Os desafios do modelo político atual
O Comitê de Política Monetária (Copom) do Banco Central decidiu, na última quarta-feira (19), manter a taxa Selic em 10,50% ao ano. A unanimidade em torno da manutenção dos juros mostra uma clara opção do grupo de indicados pelo presidente Lula (PT) em reduzir os ruídos em torno da política monetária e demonstrar comprometimento em tentar reancorar as expectativas inflacionárias.
A fala do chefe do Planalto, na véspera, sobre Roberto Campos Neto, a atuação do BC e a necessidade de que seu sucessor não se submeta aos nervosismos do mercado, torna a decisão unânime também um gesto de autonomia política por parte de Gabriel Galípolo, Ailton Aquino, Paulo Picchetti e Rodrigo Teixeira. Os dois primeiros são cotados para assumir a presidência da instituição em 2025. O que esperar agora?
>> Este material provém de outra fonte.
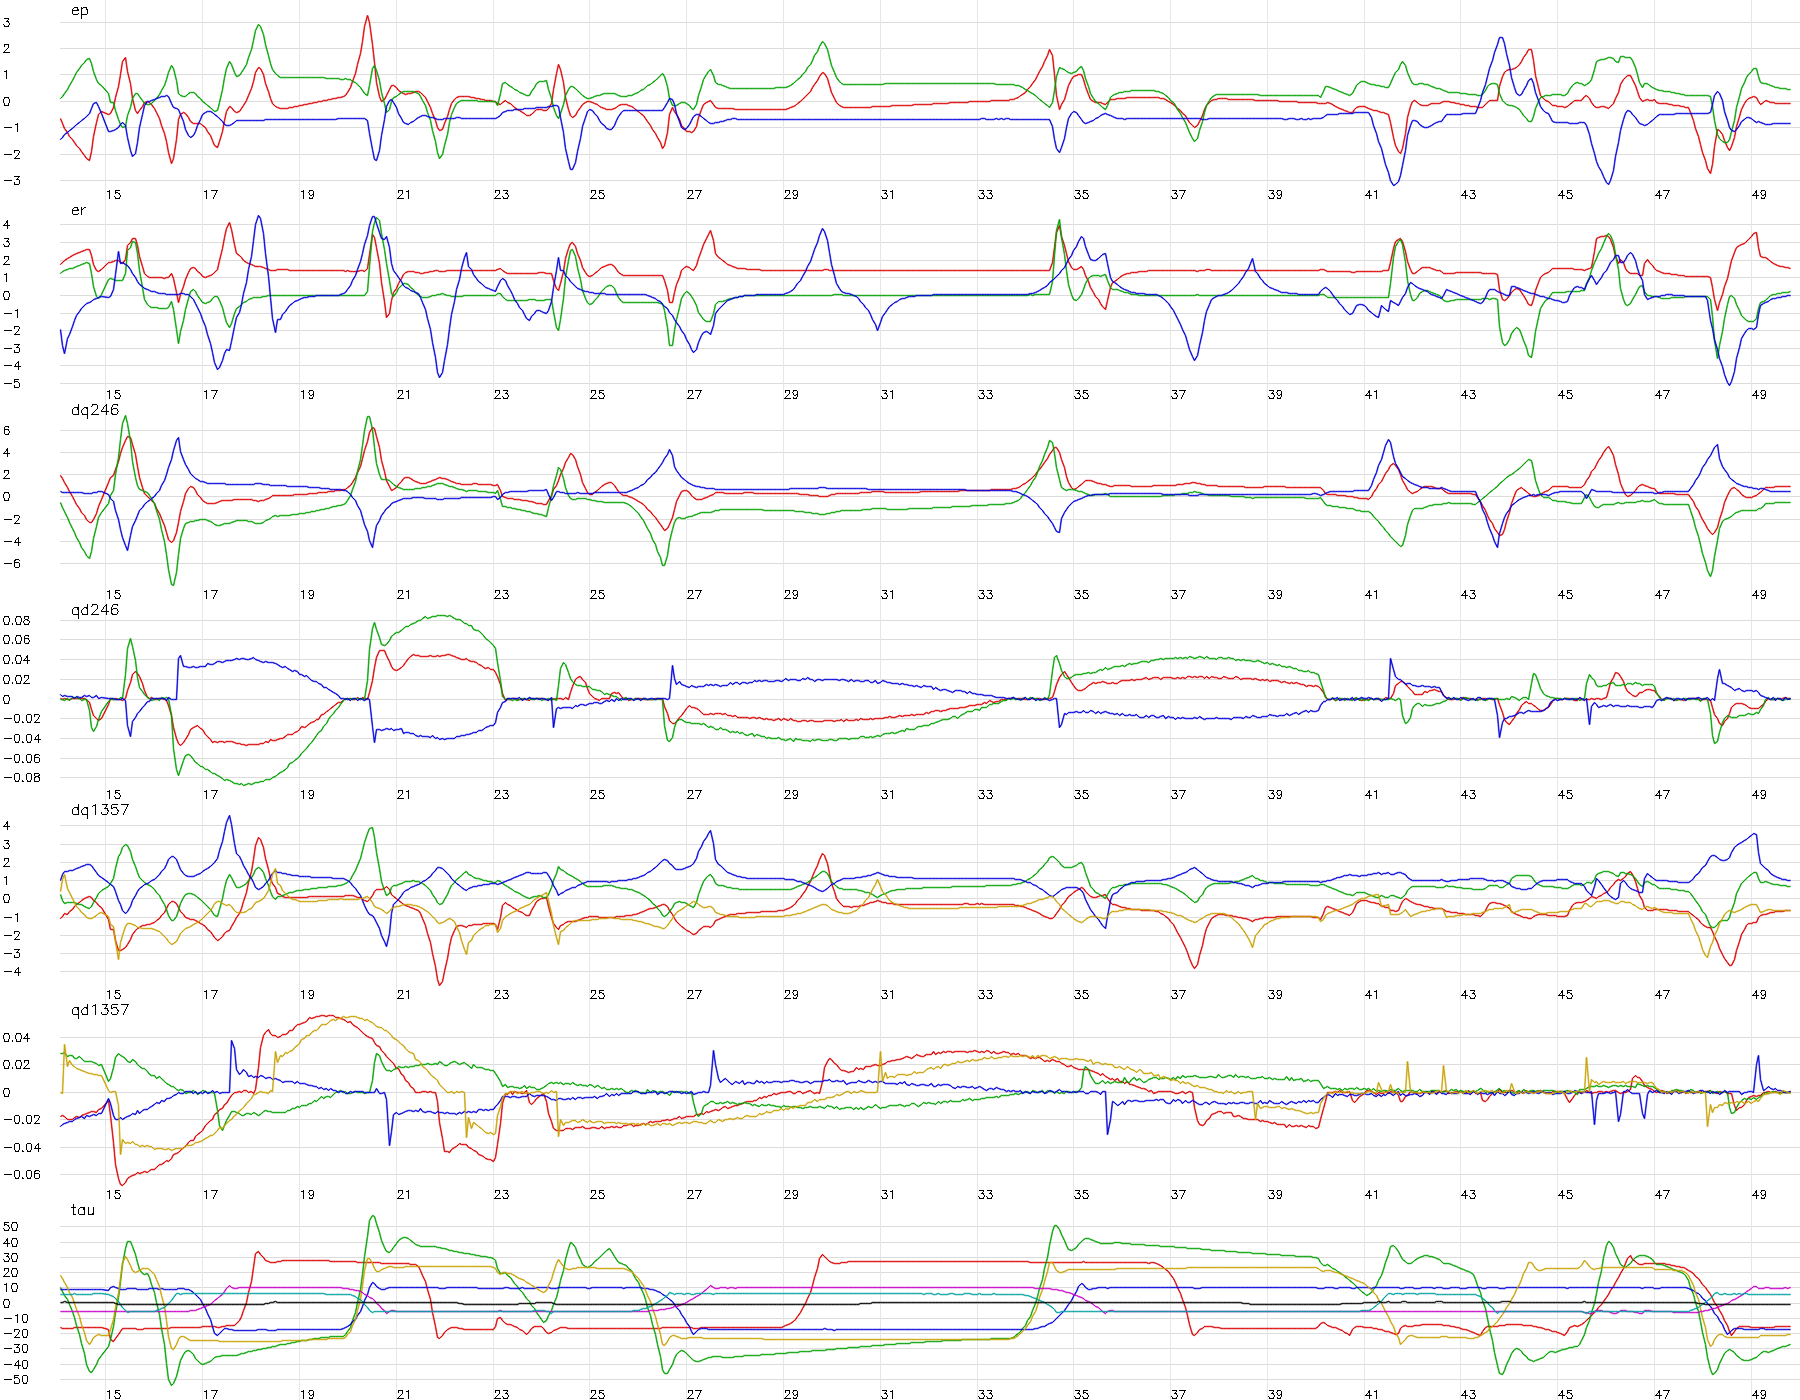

Em suas projeções, o Banco Central vê o IPCA em torno de 4% neste ano, com pouca influência das decisões de juros, e em 3,4% em 2025, no cenário em que os juros seguem o previsto na pesquisa Focus, e 3,1% mantida a Selic constante até o fim do ano que vem. Essas projeções justificam tecnicamente a decisão de manter a taxa básica de juros, ainda que isso signifique uma taxa real elevada para padrões internacionais.
Com o apoio dos quatro indicados de Lula, a posição de Campos Neto como autoridade monetária, após os ataques do presidente da República, acaba saindo fortalecida. Politicamente, a crítica às jogadas do chefe do BC faz sentido, mas o colegiado do Copom dá um recado de que a postura mais conservadora na política monetária não estaria sendo usada como uma espécie de “orquestração da direita”, como insinuou Lula após a honraria recebida por Campos Neto em solenidade promovida pelo governador de São Paulo, Tarcísio de Freitas (Republicanos). A maior cautela deriva apenas de uma reação à deterioração dos preços de ativos, especialmente a taxa de câmbio, que tem impactos na inflação.
Ainda é cedo para saber quais serão os efeitos para o diretor de política monetária, Gabriel Galípolo. Até agora tido como favorito para suceder Campos Neto, essa posição começou a ser corroída nas últimas semanas, com o receio de que o mercado possa forçar um nome mais ortodoxo. A fala de Lula ao mencionar que quer alguém “calejado”, indicando uma prioridade por mais experiência e peso político, reforçou a leitura de que o favoritismo de Galípolo diminuiu, ainda que ele seja até o momento o principal nome para a função.
O diretor, porém, tem perfil para transitar no complexo equilíbrio entre lidar com o mercado e com a política, e nessa reunião mostrou disposição de ir contra o desejo de Lula, o que o desgasta politicamente no curtíssimo prazo, ao mesmo tempo que o ajuda a recuperar credibilidade após a decisão de maio. Entretanto, há buscas por outros nomes, seja um de perfil mais ortodoxo, seja alguém percebido como aliado pelo Palácio do Planalto.
A escolha do presidente do Banco Central em um governo de esquerda é mais complicada politicamente. Lula quer dar maior peso ao crescimento econômico dentro do modelo decisório da autoridade monetária, assim como o ministro da Fazenda, Fernando Haddad (PT). E o mercado financeiro teme que isso signifique um risco de “tombinização”, na qual o BC negligenciaria o cumprimento das metas de inflação.
De qualquer forma, se hoje os quatro indicados de Lula fizeram um papel de tentar frear as tensões no front financeiro ao se alinhar na decisão e no discurso, essa tarefa ainda precisará ser completada no governo. A despeito da fala presidencial contra Campos Neto, a mensagem fiscal começou a ser redirecionada, ou ao menos questionada. O governo tem sido pressionado na discussão do gasto público e tentando mostrar maior comprometimento com as metas de resultado primário e com o arcabouço fiscal. Ainda há caminho a ser percorrido, mas um novo passo para esfriar a crise foi dado pelo Banco Central.